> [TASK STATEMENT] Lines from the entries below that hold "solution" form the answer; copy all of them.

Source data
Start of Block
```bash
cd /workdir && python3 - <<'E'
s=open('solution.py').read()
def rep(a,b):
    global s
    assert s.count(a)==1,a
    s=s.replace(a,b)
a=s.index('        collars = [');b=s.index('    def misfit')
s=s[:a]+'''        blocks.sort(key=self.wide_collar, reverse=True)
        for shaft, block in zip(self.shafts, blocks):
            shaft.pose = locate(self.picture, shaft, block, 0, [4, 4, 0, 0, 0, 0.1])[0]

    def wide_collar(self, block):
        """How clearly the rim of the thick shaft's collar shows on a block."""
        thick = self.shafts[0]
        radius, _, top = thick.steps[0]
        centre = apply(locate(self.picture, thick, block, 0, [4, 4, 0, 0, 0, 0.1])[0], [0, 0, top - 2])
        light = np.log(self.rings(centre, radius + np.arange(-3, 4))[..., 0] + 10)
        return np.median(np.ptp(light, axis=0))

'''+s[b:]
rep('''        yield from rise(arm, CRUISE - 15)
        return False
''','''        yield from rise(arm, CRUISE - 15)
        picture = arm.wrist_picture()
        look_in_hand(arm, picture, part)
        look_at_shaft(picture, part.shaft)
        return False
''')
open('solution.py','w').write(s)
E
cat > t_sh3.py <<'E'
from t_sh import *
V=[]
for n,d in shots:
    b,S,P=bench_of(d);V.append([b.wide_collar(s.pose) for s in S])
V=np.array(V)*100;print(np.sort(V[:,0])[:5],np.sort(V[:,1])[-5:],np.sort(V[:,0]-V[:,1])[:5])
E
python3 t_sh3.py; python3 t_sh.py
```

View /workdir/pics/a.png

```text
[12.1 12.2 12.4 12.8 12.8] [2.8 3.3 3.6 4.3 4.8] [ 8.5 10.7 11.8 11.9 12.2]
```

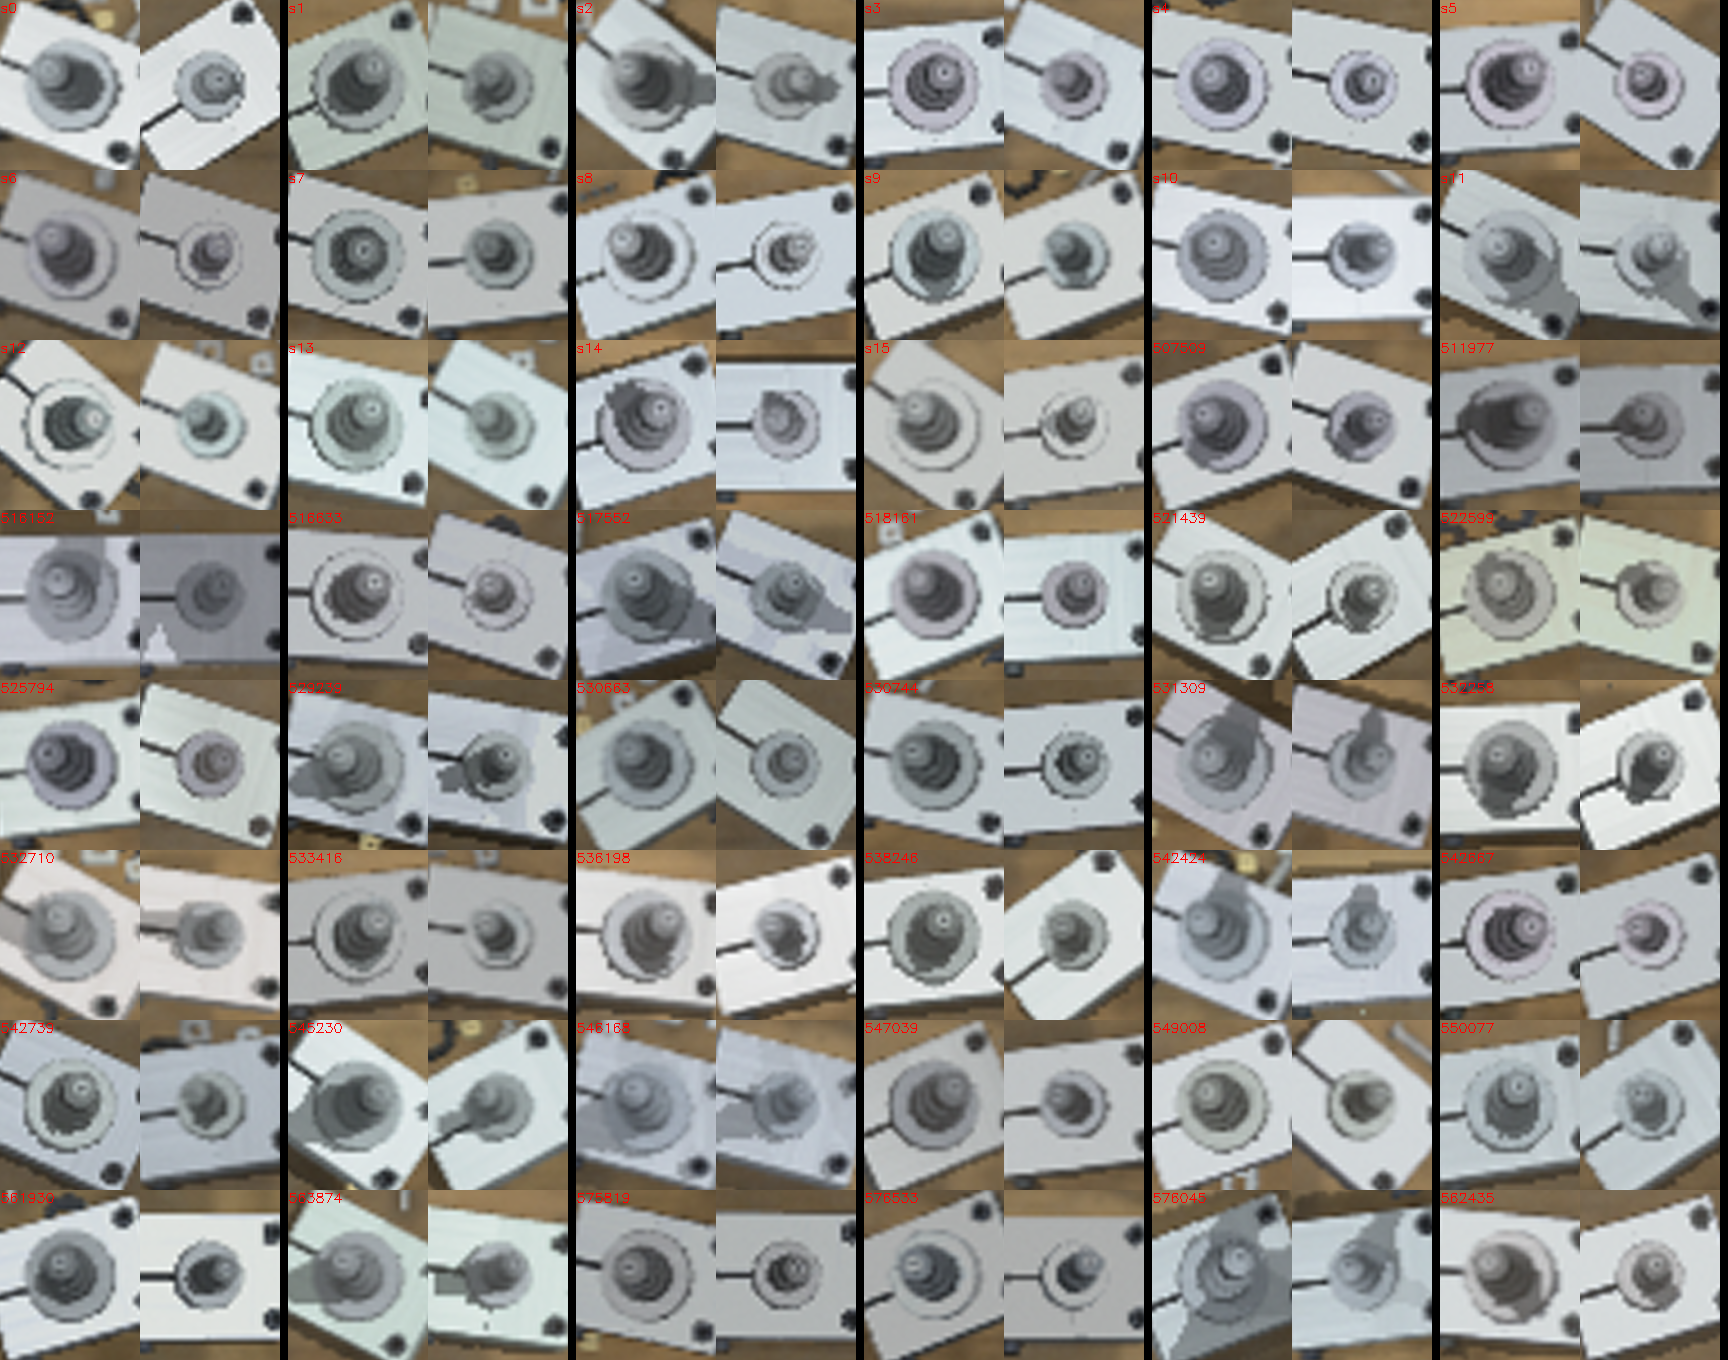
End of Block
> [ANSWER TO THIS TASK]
s=open('solution.py').read()
open('solution.py','w').write(s)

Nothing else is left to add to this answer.